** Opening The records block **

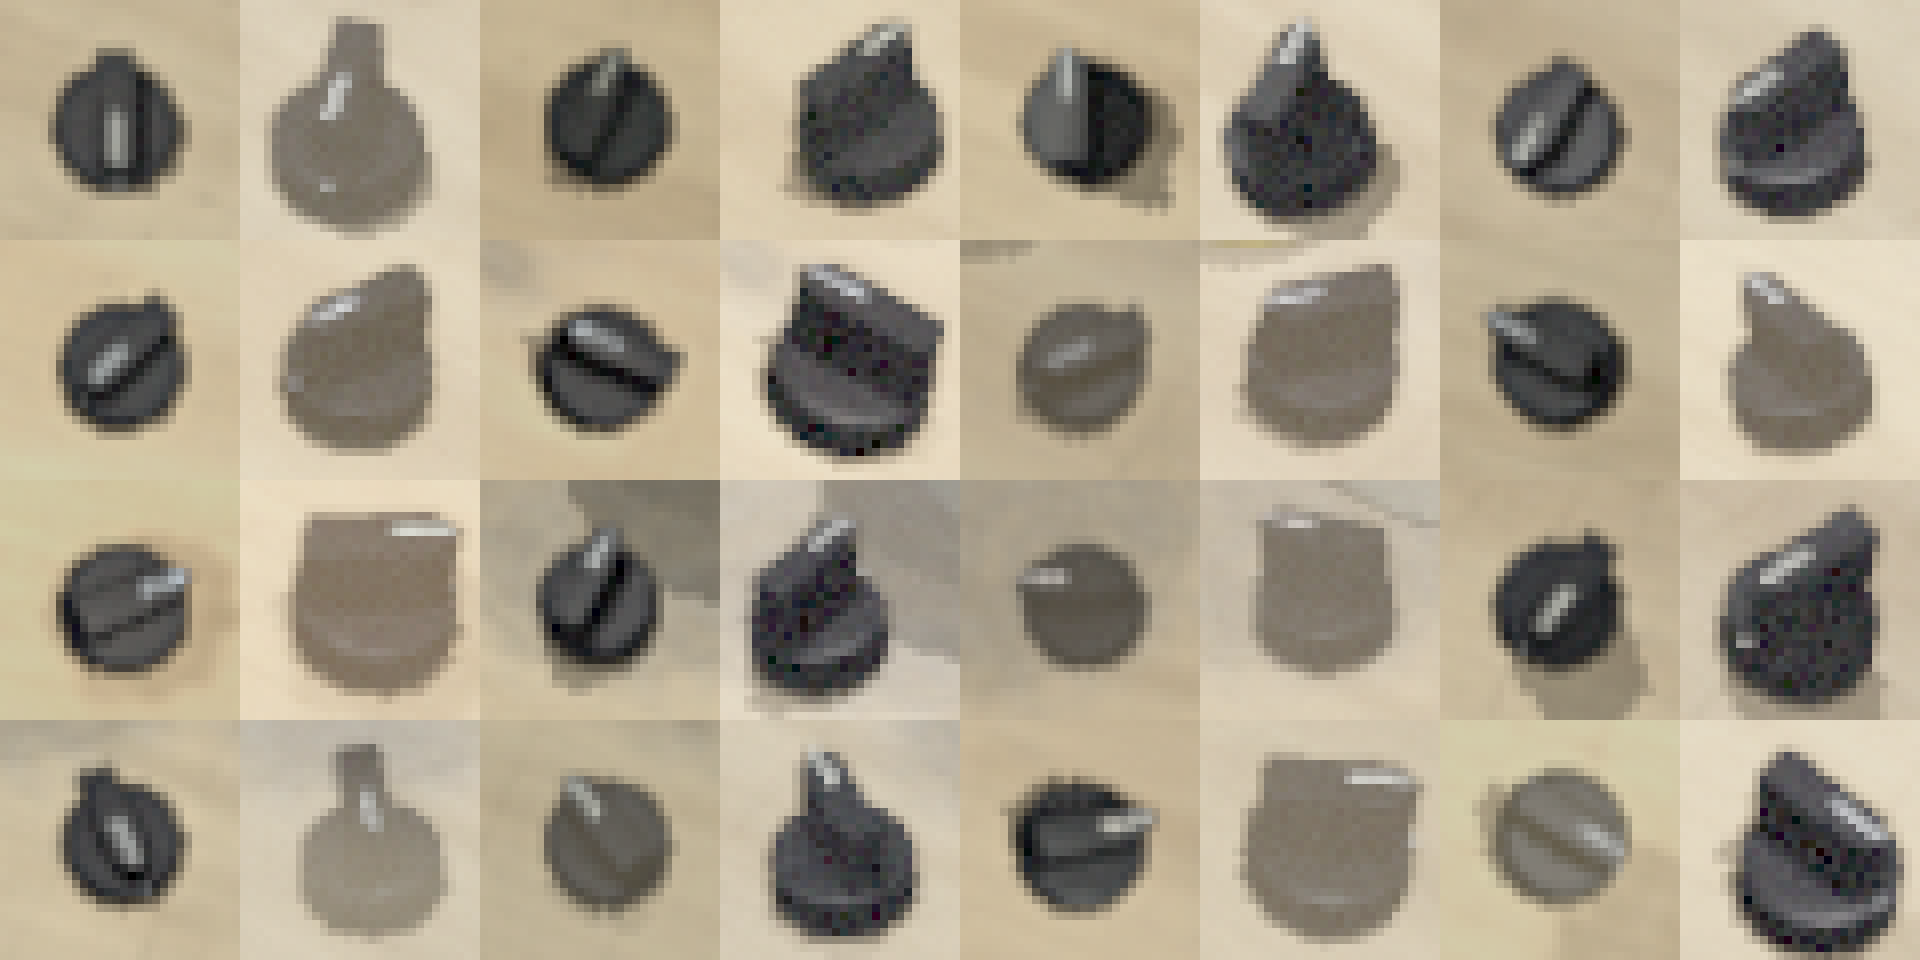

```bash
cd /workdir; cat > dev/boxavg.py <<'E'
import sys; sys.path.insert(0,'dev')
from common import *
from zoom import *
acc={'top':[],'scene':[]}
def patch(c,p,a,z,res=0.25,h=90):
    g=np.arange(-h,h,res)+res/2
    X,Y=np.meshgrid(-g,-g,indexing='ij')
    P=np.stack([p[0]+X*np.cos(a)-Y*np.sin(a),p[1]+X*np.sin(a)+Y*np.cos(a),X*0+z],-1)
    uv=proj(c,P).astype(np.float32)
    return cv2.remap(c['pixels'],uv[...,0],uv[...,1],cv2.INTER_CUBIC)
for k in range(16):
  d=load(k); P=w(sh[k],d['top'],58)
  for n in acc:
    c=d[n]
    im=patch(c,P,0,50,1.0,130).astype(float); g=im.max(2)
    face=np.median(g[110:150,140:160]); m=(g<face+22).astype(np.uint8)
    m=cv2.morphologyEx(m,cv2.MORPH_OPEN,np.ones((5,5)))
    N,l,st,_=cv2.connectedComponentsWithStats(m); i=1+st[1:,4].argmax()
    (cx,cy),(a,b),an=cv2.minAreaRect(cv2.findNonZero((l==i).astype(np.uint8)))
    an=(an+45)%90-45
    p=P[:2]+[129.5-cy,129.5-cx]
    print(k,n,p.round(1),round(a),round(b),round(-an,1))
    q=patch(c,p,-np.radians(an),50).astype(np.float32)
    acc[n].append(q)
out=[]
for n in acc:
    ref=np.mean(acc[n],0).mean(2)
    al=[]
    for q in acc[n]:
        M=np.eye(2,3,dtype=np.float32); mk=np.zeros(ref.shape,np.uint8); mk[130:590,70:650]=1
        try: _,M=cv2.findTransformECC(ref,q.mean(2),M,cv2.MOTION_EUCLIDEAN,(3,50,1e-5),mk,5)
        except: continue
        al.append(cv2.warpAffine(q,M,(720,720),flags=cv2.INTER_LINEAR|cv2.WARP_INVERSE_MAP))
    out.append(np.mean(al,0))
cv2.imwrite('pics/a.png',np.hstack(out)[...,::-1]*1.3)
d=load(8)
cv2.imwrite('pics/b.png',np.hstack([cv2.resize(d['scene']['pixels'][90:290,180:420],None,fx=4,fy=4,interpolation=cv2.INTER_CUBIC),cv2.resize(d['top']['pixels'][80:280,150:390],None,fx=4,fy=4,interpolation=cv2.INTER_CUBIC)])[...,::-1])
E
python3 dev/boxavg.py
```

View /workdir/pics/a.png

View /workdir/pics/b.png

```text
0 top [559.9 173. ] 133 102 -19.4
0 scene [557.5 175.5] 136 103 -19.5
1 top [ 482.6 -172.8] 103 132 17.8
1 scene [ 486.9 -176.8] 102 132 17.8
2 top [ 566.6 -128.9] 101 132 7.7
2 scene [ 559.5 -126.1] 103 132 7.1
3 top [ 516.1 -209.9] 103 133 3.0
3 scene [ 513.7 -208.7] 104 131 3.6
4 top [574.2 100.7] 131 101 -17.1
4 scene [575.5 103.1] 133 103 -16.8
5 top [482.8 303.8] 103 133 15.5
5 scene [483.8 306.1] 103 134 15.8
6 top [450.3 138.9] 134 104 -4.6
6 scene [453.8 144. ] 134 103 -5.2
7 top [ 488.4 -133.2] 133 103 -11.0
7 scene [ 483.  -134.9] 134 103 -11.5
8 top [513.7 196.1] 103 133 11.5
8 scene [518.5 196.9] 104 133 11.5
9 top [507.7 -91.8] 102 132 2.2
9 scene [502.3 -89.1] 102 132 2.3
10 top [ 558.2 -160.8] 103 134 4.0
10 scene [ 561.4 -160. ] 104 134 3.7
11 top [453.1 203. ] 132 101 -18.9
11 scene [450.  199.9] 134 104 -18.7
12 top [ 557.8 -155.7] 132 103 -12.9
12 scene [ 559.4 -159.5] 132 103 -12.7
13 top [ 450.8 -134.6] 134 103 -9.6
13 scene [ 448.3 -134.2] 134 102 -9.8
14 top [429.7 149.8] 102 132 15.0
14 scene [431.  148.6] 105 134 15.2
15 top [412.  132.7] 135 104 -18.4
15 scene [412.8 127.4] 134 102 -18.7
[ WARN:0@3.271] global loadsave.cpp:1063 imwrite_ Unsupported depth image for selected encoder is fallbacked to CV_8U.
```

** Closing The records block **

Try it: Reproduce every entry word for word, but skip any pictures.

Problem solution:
```bash
cd /workdir; cat > dev/boxavg.py <<'E'
import sys; sys.path.insert(0,'dev')
from common import *
from zoom import *
acc={'top':[],'scene':[]}
def patch(c,p,a,z,res=0.25,h=90):
    g=np.arange(-h,h,res)+res/2
    X,Y=np.meshgrid(-g,-g,indexing='ij')
    P=np.stack([p[0]+X*np.cos(a)-Y*np.sin(a),p[1]+X*np.sin(a)+Y*np.cos(a),X*0+z],-1)
    uv=proj(c,P).astype(np.float32)
    return cv2.remap(c['pixels'],uv[...,0],uv[...,1],cv2.INTER_CUBIC)
for k in range(16):
  d=load(k); P=w(sh[k],d['top'],58)
  for n in acc:
    c=d[n]
    im=patch(c,P,0,50,1.0,130).astype(float); g=im.max(2)
    face=np.median(g[110:150,140:160]); m=(g<face+22).astype(np.uint8)
    m=cv2.morphologyEx(m,cv2.MORPH_OPEN,np.ones((5,5)))
    N,l,st,_=cv2.connectedComponentsWithStats(m); i=1+st[1:,4].argmax()
    (cx,cy),(a,b),an=cv2.minAreaRect(cv2.findNonZero((l==i).astype(np.uint8)))
    an=(an+45)%90-45
    p=P[:2]+[129.5-cy,129.5-cx]
    print(k,n,p.round(1),round(a),round(b),round(-an,1))
    q=patch(c,p,-np.radians(an),50).astype(np.float32)
    acc[n].append(q)
out=[]
for n in acc:
    ref=np.mean(acc[n],0).mean(2)
    al=[]
    for q in acc[n]:
        M=np.eye(2,3,dtype=np.float32); mk=np.zeros(ref.shape,np.uint8); mk[130:590,70:650]=1
        try: _,M=cv2.findTransformECC(ref,q.mean(2),M,cv2.MOTION_EUCLIDEAN,(3,50,1e-5),mk,5)
        except: continue
        al.append(cv2.warpAffine(q,M,(720,720),flags=cv2.INTER_LINEAR|cv2.WARP_INVERSE_MAP))
    out.append(np.mean(al,0))
cv2.imwrite('pics/a.png',np.hstack(out)[...,::-1]*1.3)
d=load(8)
cv2.imwrite('pics/b.png',np.hstack([cv2.resize(d['scene']['pixels'][90:290,180:420],None,fx=4,fy=4,interpolation=cv2.INTER_CUBIC),cv2.resize(d['top']['pixels'][80:280,150:390],None,fx=4,fy=4,interpolation=cv2.INTER_CUBIC)])[...,::-1])
E
python3 dev/boxavg.py
```

View /workdir/pics/a.png

View /workdir/pics/b.png

```text
0 top [559.9 173. ] 133 102 -19.4
0 scene [557.5 175.5] 136 103 -19.5
1 top [ 482.6 -172.8] 103 132 17.8
1 scene [ 486.9 -176.8] 102 132 17.8
2 top [ 566.6 -128.9] 101 132 7.7
2 scene [ 559.5 -126.1] 103 132 7.1
3 top [ 516.1 -209.9] 103 133 3.0
3 scene [ 513.7 -208.7] 104 131 3.6
4 top [574.2 100.7] 131 101 -17.1
4 scene [575.5 103.1] 133 103 -16.8
5 top [482.8 303.8] 103 133 15.5
5 scene [483.8 306.1] 103 134 15.8
6 top [450.3 138.9] 134 104 -4.6
6 scene [453.8 144. ] 134 103 -5.2
7 top [ 488.4 -133.2] 133 103 -11.0
7 scene [ 483.  -134.9] 134 103 -11.5
8 top [513.7 196.1] 103 133 11.5
8 scene [518.5 196.9] 104 133 11.5
9 top [507.7 -91.8] 102 132 2.2
9 scene [502.3 -89.1] 102 132 2.3
10 top [ 558.2 -160.8] 103 134 4.0
10 scene [ 561.4 -160. ] 104 134 3.7
11 top [453.1 203. ] 132 101 -18.9
11 scene [450.  199.9] 134 104 -18.7
12 top [ 557.8 -155.7] 132 103 -12.9
12 scene [ 559.4 -159.5] 132 103 -12.7
13 top [ 450.8 -134.6] 134 103 -9.6
13 scene [ 448.3 -134.2] 134 102 -9.8
14 top [429.7 149.8] 102 132 15.0
14 scene [431.  148.6] 105 134 15.2
15 top [412.  132.7] 135 104 -18.4
15 scene [412.8 127.4] 134 102 -18.7
[ WARN:0@3.271] global loadsave.cpp:1063 imwrite_ Unsupported depth image for selected encoder is fallbacked to CV_8U.
```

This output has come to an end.